If the orchid mantis' morphology functions as a form of mimicry this implies that the orchid mantis is recognised and cognitively misclassified as a flower. Thus the shape and color features of the orchid mantis' body should combine to emit a complex signal that converges upon a model species. Some have suggested that the resemblance to an orchid flower may be quite specific. Wallace (1889) suggested that the appearance of an orchid with four petals and a broad labellum could be mimicked by the mantis' four legs and broad abdomen, whereas the head and thorax of the mantis resembled the column of an orchid flower. Classical mimicry theory suggests that for pollinators should have previous experience with a rewarding model species thus leading them to misclassify the mimic as a rewarding flower (Dafni 1984). Whether the orchid mantis resembles a particular type of flower is unknown. If they do mimic a particular model species then we would predict that orchid mantis shape and coloration should resemble this species more than others.

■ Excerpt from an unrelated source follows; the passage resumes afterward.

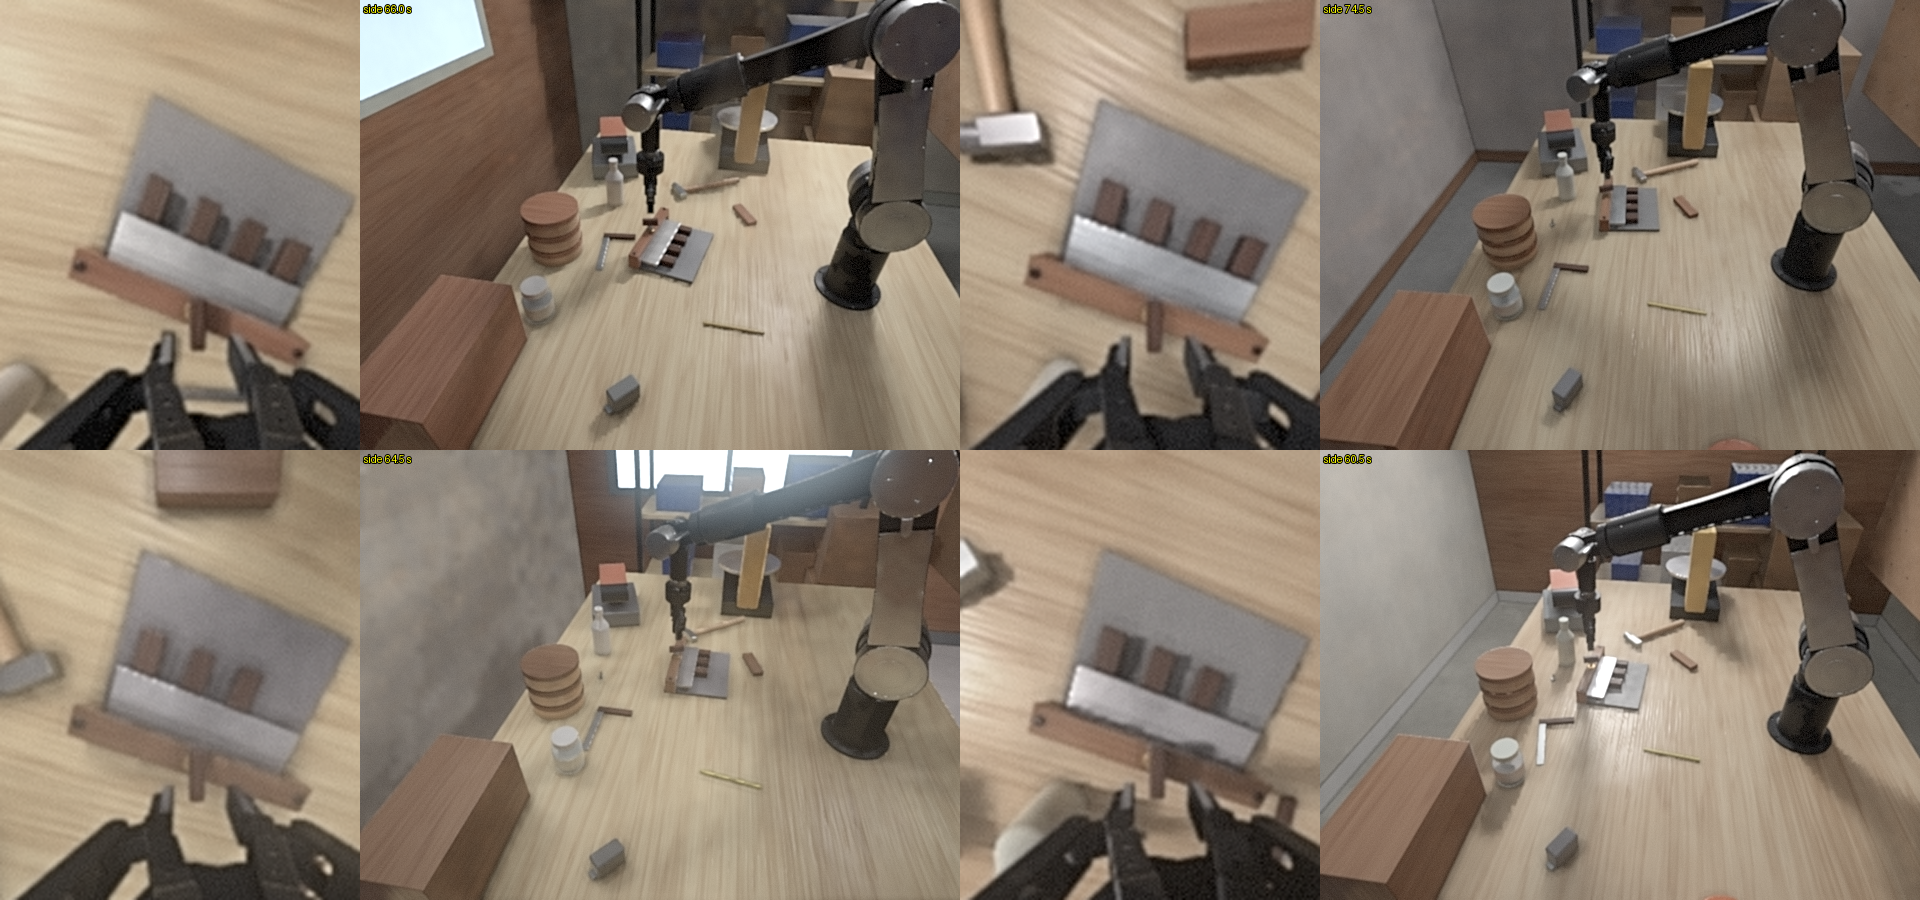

It is likely that mimicry and sensory exploitation are not mutually exclusive mechanisms. Our ability to empirically distinguish between the two is limited due our current knowledge of the cognitive processes of organisms in their natural environments. This is particularly relevant in the case of pollinator deception. The dynamics of floral mimicry systems are often highly variable (Roy & Widmer 1999) and the perceptual biases of pollinators that are exploited by deceptive flowers are largely unknown (Schaefer & Ruxton 2009).
There are many misconceptions and hypotheses surrounding the natural history of the orchid mantis. A great deal of speculation regarding the function of their flower-like appearance has not been addressed in peer-reviewed scientific literature. Rather than add further speculation, we have attempted here to instigate a rational line of discussion on those hypotheses that may have a biologically relevant basis. We have focused here on how the orchid mantis may be perceived by pollinators yet it could also be asked how potential predators of the orchid mantis perceive its coloration and morphology. It is likely that floral resemblance benefits orchid mantises in multiple ways including access to prey and camouflage from predators. Ongoing research into the biology of the orchid mantis will focus on explicitly testing the hypotheses discussed in this paper. Informed by our initial investigation of orchid mantis coloration and morphology, future work will test for color and shape similarities between orchid mantises and flowers, and how these similarities may affect the behaviour of pollinating insects (O'Hanlon et. al. in prep.).
We are indebted to the assistance of Shaik Abdul Khafid, the Cameron Highlands Butterfly Farm and A. C. Gaskett. G.I. Holwell and M. E. Herberstein provided feedback on manuscript preparation. This research was funded by grants awarded to J.C. O'Hanlon from Macquarie University, Sigma Xi and the National Geographic Society.